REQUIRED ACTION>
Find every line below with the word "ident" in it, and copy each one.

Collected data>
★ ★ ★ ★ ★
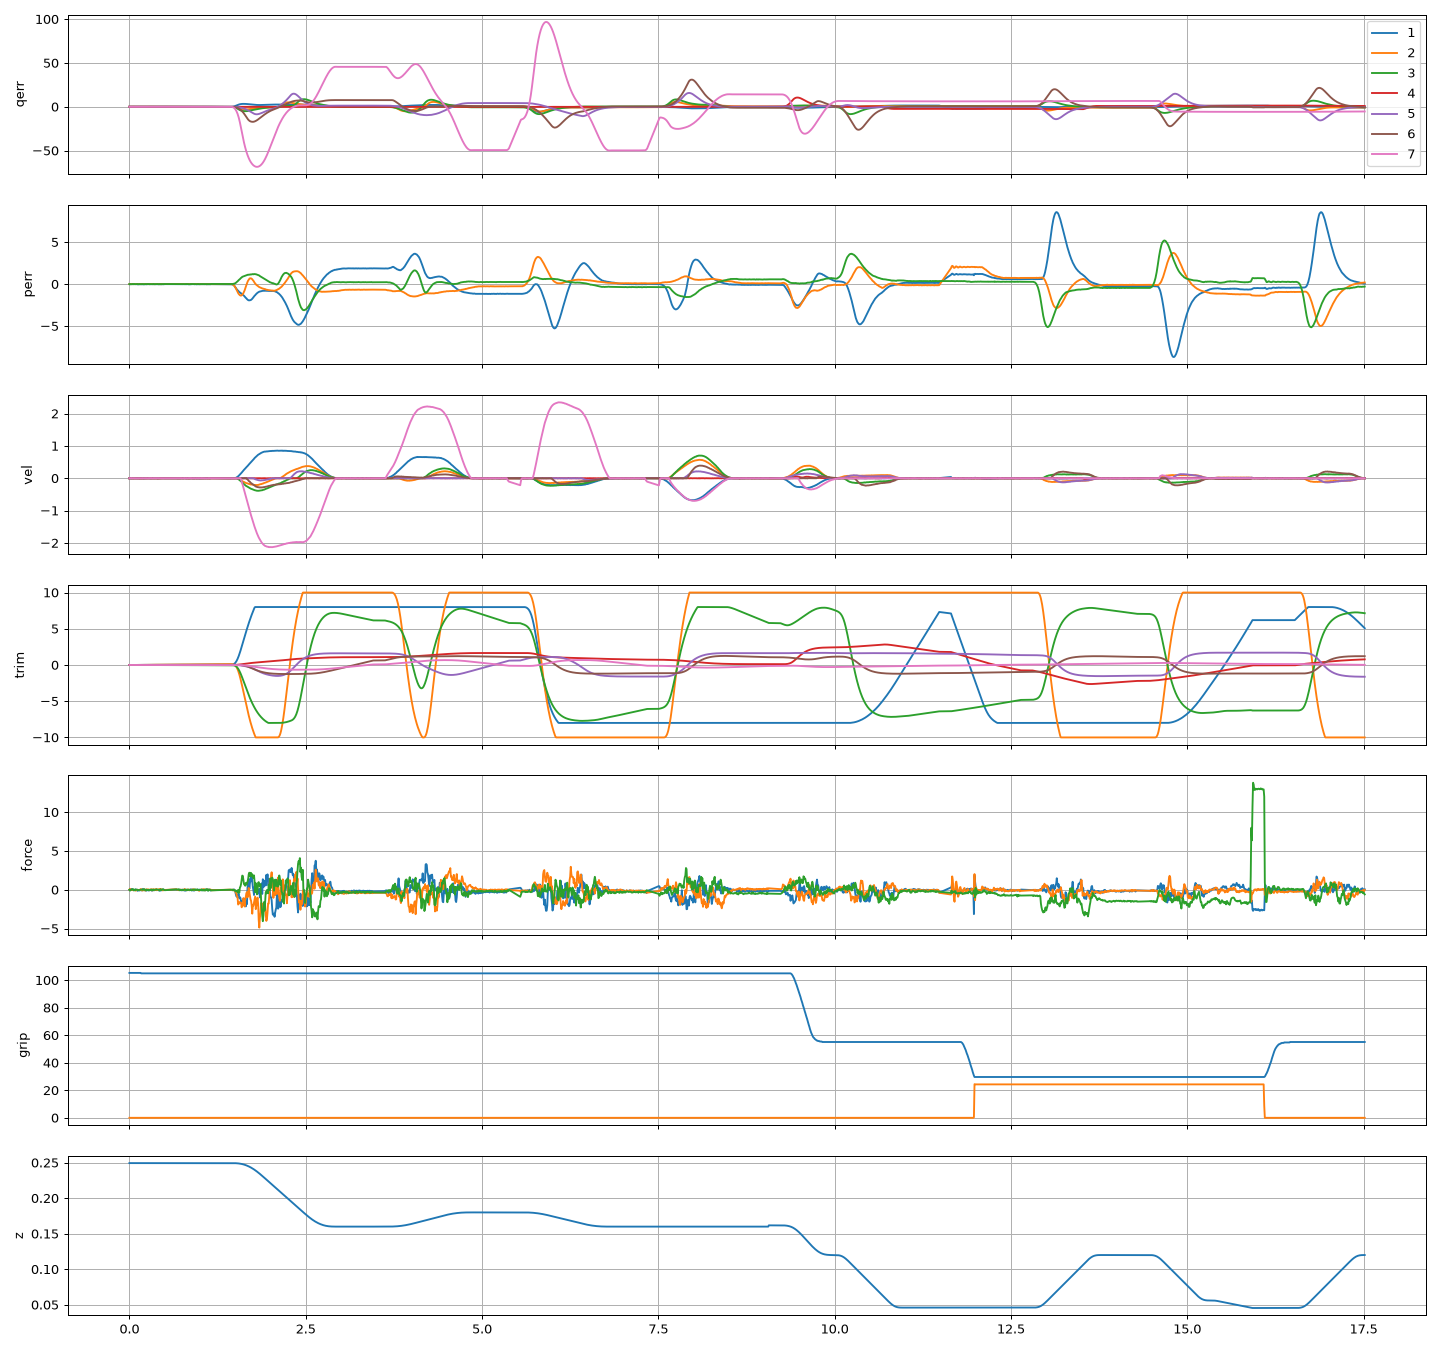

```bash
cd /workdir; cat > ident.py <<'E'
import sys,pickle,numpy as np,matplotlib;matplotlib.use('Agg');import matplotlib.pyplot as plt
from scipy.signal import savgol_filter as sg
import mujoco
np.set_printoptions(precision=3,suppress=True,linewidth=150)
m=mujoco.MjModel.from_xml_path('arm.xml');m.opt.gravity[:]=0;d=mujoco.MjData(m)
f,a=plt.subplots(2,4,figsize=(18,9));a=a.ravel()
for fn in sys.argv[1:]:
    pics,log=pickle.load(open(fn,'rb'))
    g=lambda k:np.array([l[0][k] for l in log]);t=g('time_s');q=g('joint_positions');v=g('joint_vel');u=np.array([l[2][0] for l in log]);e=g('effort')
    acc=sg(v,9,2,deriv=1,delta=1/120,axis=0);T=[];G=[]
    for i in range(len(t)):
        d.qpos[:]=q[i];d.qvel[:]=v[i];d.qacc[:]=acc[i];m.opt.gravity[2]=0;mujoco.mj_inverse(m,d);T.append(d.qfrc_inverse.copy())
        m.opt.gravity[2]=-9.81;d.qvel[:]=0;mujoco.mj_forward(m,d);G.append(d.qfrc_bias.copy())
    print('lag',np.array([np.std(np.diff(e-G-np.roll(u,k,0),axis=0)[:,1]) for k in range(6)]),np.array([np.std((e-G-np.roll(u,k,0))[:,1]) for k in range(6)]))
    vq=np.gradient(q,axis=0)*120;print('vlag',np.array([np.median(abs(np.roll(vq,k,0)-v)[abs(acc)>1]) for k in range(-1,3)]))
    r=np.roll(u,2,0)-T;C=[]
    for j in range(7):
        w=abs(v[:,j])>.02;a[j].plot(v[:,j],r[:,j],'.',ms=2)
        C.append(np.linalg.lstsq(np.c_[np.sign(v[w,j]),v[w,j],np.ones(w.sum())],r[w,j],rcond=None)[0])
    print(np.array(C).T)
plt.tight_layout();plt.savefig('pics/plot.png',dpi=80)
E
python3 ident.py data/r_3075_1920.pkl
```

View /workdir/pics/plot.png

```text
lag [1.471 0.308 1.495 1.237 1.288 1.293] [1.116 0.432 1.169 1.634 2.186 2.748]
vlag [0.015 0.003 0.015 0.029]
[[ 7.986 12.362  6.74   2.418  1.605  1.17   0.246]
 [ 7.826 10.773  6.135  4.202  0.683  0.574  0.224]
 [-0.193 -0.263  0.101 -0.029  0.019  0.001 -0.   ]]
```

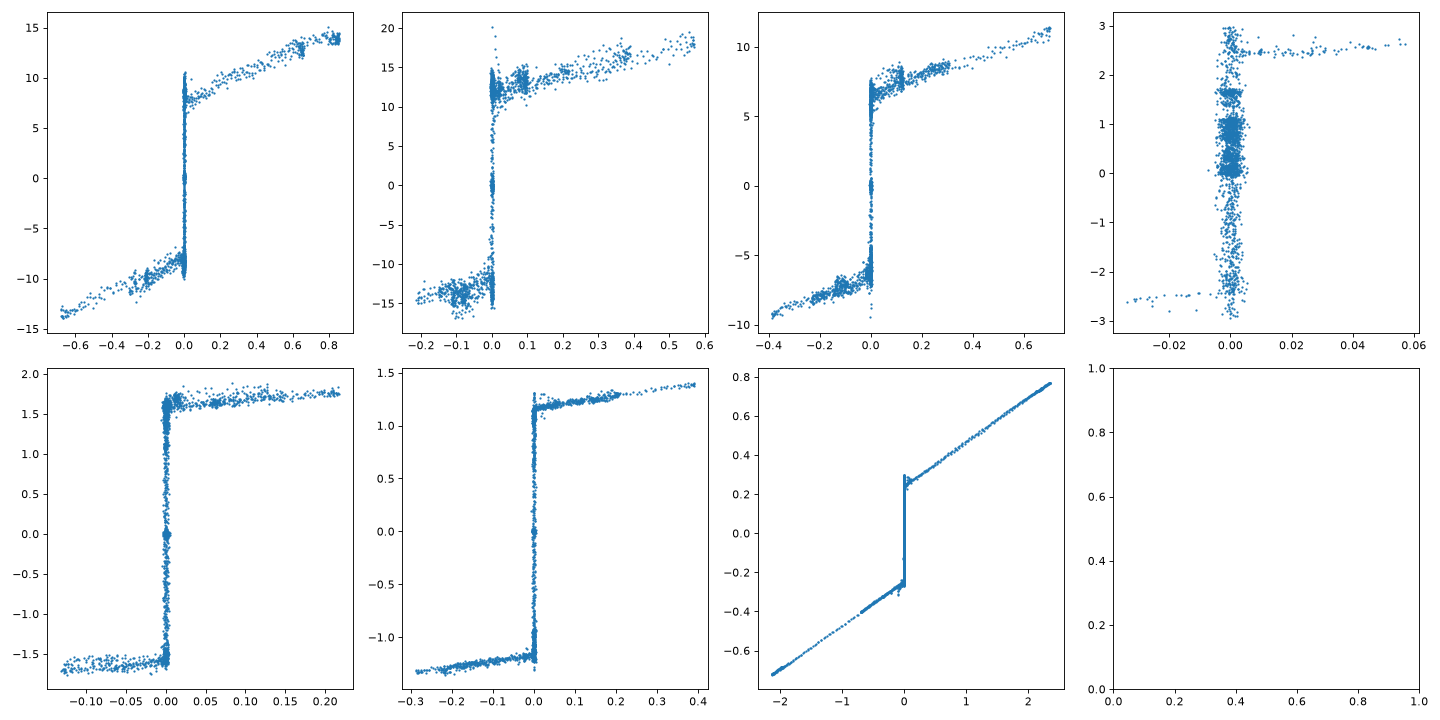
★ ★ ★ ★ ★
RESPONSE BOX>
cd /workdir; cat > ident.py <<'E'
python3 ident.py data/r_3075_1920.pkl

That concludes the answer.